Monitoring Recommendations

  • Configure kdump or similar crash collection mechanisms to capture kernel crashes for analysis
  • Enable kernel logging at appropriate verbosity levels for DRM subsystem messages
  • Implement automated alerting for repeated kernel crashes on systems with GPU workloads
  • Monitor system uptime metrics for anomalous reboot patterns on affected systems

How to Mitigate CVE-2025-71083

Immediate Actions Required

  • Update to a patched Linux kernel version that includes the fix for this vulnerability
  • Review kernel changelogs for your distribution to confirm the patch is included
  • Prioritize patching on systems running GPU-intensive workloads or multi-tenant environments
  • Consider temporarily disabling devcoredump functionality if patching is not immediately possible

Patch Information

The vulnerability has been addressed through multiple kernel commits across stable branches. The fix adds proper null pointer validation before accessing buffer object resources during devcoredump operations. When an evicted BO is encountered, the code now gracefully records ENODATA instead of attempting to read non-existent buffer contents.
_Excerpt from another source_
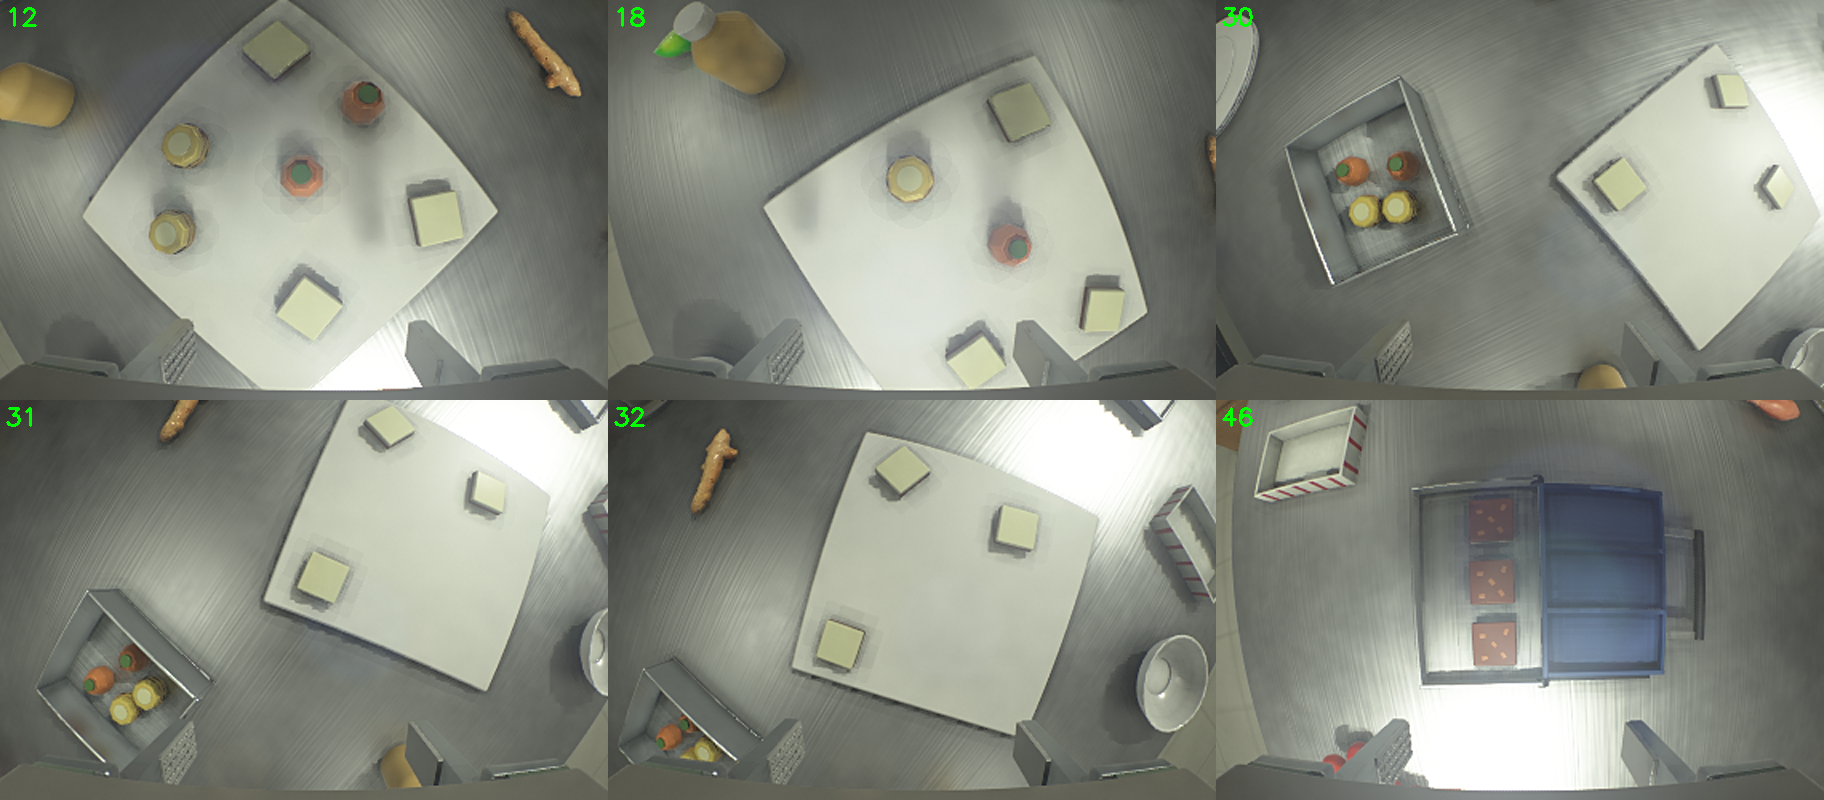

Relevant kernel patches are available at:

Workarounds

  • Disable GPU coredump functionality if not required by adding appropriate kernel module parameters
  • Implement resource limits on GPU memory usage to reduce eviction frequency
  • Consider using kernel live patching solutions if immediate reboots are not feasible
  • On non-critical systems, monitor and restart services rather than applying workarounds if patches can be deployed quickly
bash
# Configuration example
# Temporarily disable GPU devcoredump (if supported by your driver)
# Check your specific GPU driver documentation for exact parameters

# For AMD GPU (amdgpu driver), you can disable GPU recovery which triggers coredumps
echo "options amdgpu gpu_recovery=0" >> /etc/modprobe.d/amdgpu.conf

# Rebuild initramfs after modprobe changes
update-initramfs -u

# Verify kernel version after patching
uname -r

Disclaimer: This content was generated using AI. While we strive for accuracy, please verify critical information with official sources.